Do More Rules Make Us Safer?
Let’s begin this month’s Tailgate with a short quiz. Ask your employees these two questions:
- When is the last time you read the company’s safety rule book?
- If you had to take a test on its contents, would you pass?
It’s possible some of our employees are not as well-versed in the company’s safety rules as we would like because the rule book may be long and cover everything from office safety to working on overhead lines. Yet we base many of our safe work practices on our employees truly understanding these rules.
It’s also possible that we have fooled ourselves into thinking our employees have read the rule book, know and understand it, and believe in the written safety rules. The truth is, your company’s rule book could be causing problems when it comes to safety. How? Here are some possibilities.
Not all rules are known or followed. I’m aware of a cooperative that disciplined an employee for not adhering to a safety rule; the employee honestly stated, “I didn’t even know that was a rule.” In another instance, I asked a line superintendent about his cooperative’s grounding practice and then read him the rule from the cooperative’s rule book. He responded, “Oh, we don’t do it that way.”
The book includes rules that don’t tell you anything. One rule book I reviewed stated, “Disposal of trash and debris shall be done in an approved environmentally safe manner.” Yes, but what exactly does that mean? What is a worker supposed to do?
Rules may only be used to discipline. Too often, the only time we drag out the safety rule book is for disciplinary purposes. Once, after being disciplined, an employee stated, “I know Joe isn’t following this other rule – why isn’t he getting disciplined?” The reality is, he was right. Often you can look around and find an employee who didn’t follow a rule to the letter that day.
The rule book is too cumbersome for temporary workers. If you have a lengthy safety rule book, what do you have your temporary workers review? You can’t hand them the book and expect that they will read and understand all of it, yet we need them to conduct themselves in a safe manner.
There are language barriers within the company.
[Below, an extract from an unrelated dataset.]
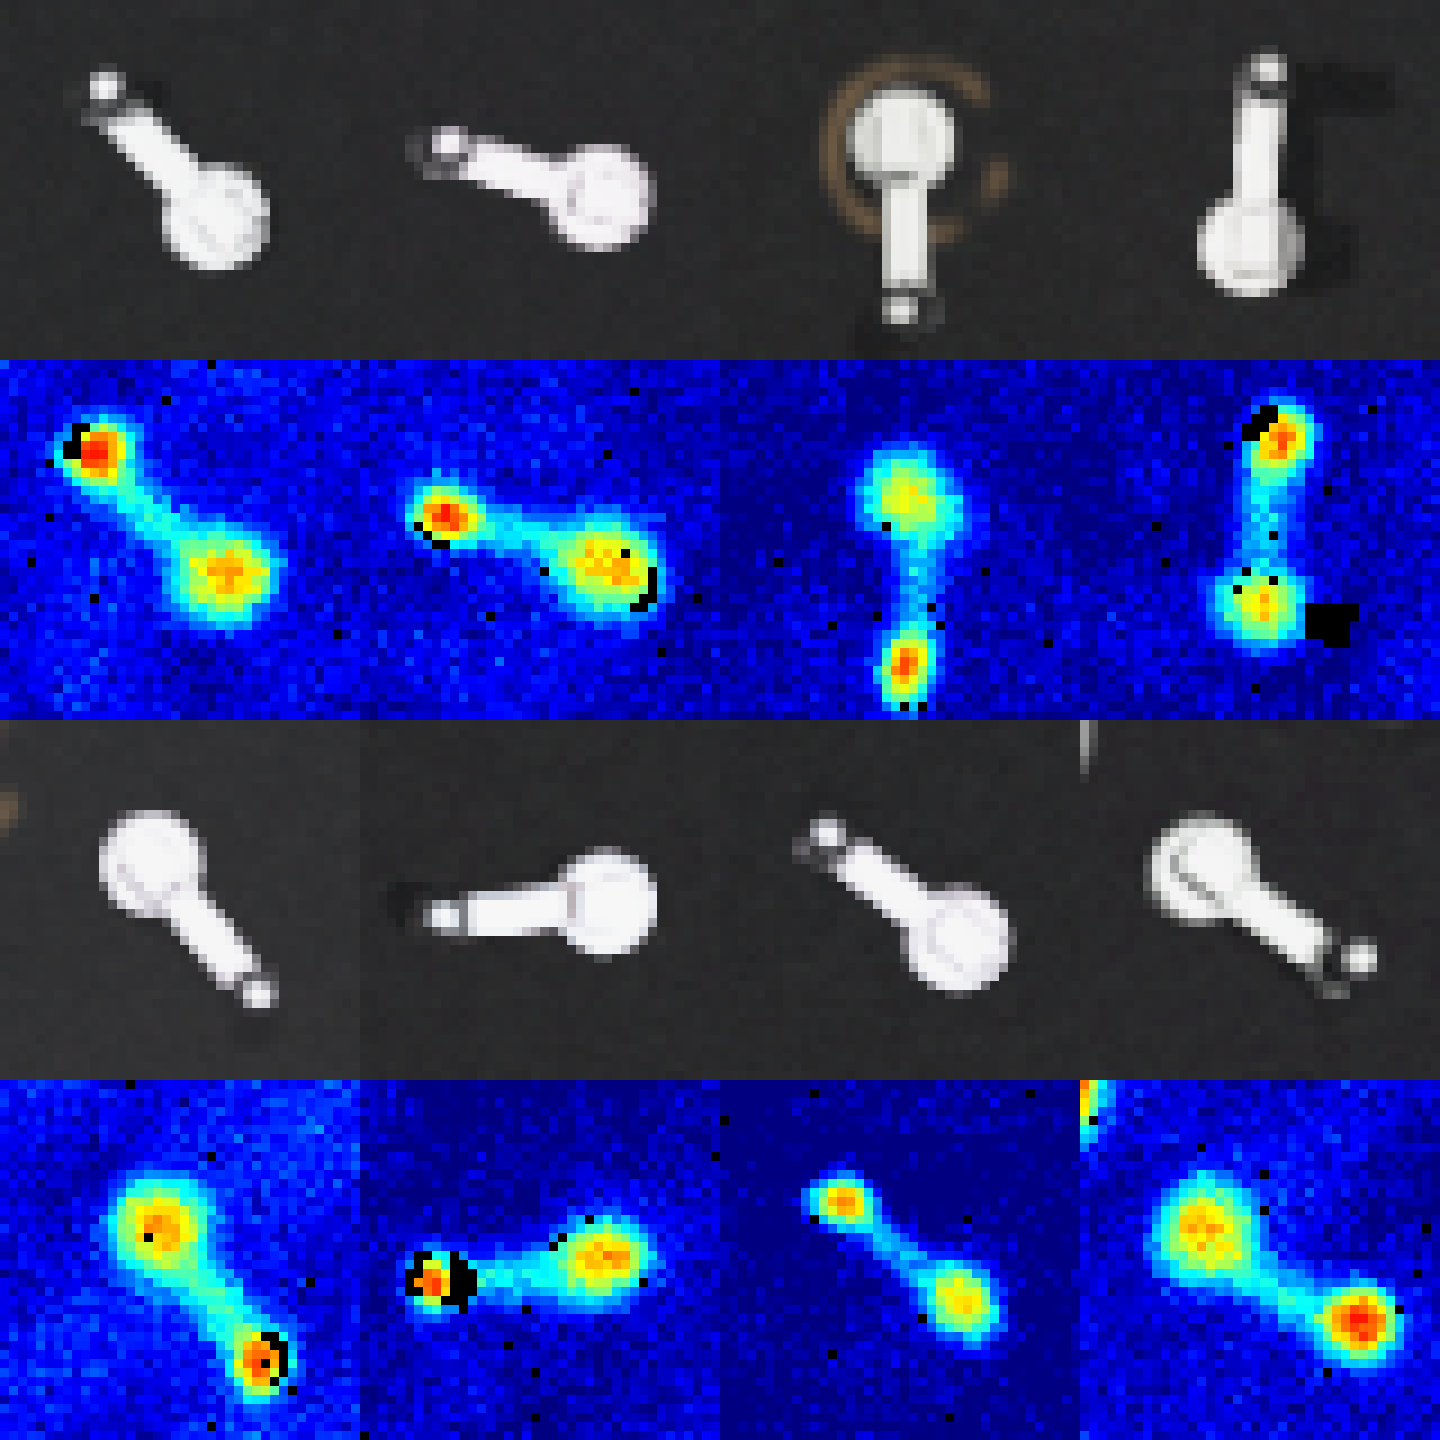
The safety rule book can create issues for workers who do not fluently read and speak the language the book is written in.
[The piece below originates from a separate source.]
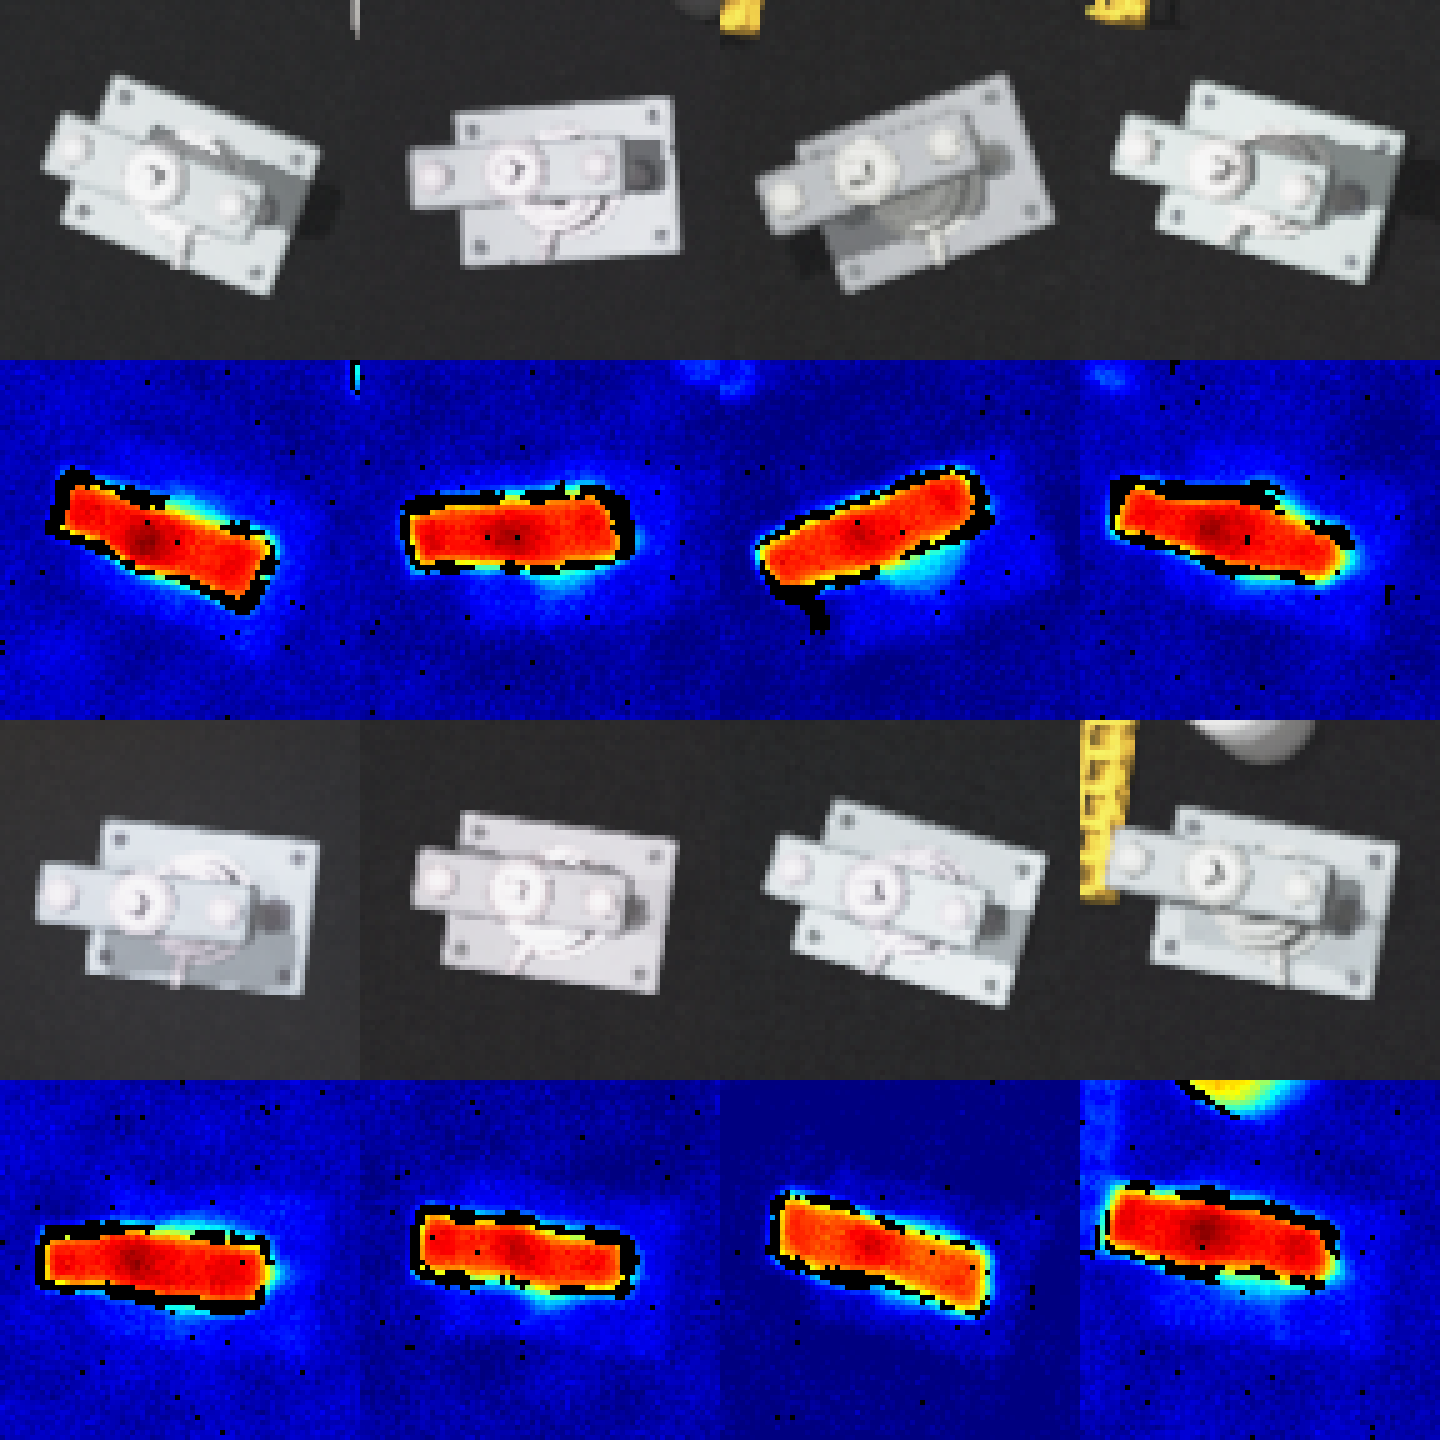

More rules are added to the book to address accidents. Too many times when I read the outcome of an accident investigation, the result is to implement more rules. I don’t know of one person who comes to work to do an unsafe job, and oftentimes it is an experienced worker who knew the rules who was involved in the accident. So, if they knew the rules and didn’t follow them, how are more rules going to fix the problem?
Four-Step Action Plan
At Minnesota Rural Electric Association, we realized that having more rules wasn’t necessarily making our employees any safer, so we adopted what we refer to as 24 Basic Life-Saving Rules (see www.mrea.org/compliance/). We believe this is a fresh approach to safety rules that helps to strengthen our safety culture and save lives. You can also use this approach within your organization. Start by determining what safety outcomes you really want, and then take these four actions to move safety forward.
Action 1: Adopt basic life-saving rules that set the foundation for your safe work practices. Ensure employees are trained to clearly know, understand and commit to these rules.
Action 2: Teach employees to recognize hazards in any environment. Employees make a great number of decisions each day, and we can’t make enough rules to cover all aspects of the job. We need to count on our employees’ experience, skills and initiatives.
Action 3: Set your standard of safety and guide your actions toward that standard. I often say it’s not about rules – it’s about the standard of safety we own.
Action 4: Train employees to think ahead of their actions about what outcomes might occur.
These steps engage employees through proactive actions and initiatives. Only with an engaged workforce can we achieve the outcome we seek – strengthening our safety culture. And we don’t need a lengthy safety rule book to make it happen.
About the Author: Lidia Dilley Jacobson is the director of safety and loss control for the Minnesota Rural Electric Association, which serves 50 rural electric cooperatives in Minnesota. She is an experienced safety professional with 32 years in the industries of explosives, nuclear and electricity, and her work has involved technical, compliance-based and managerial responsibilities. Jacobson’s last 12 years have been focused on the electrical industry.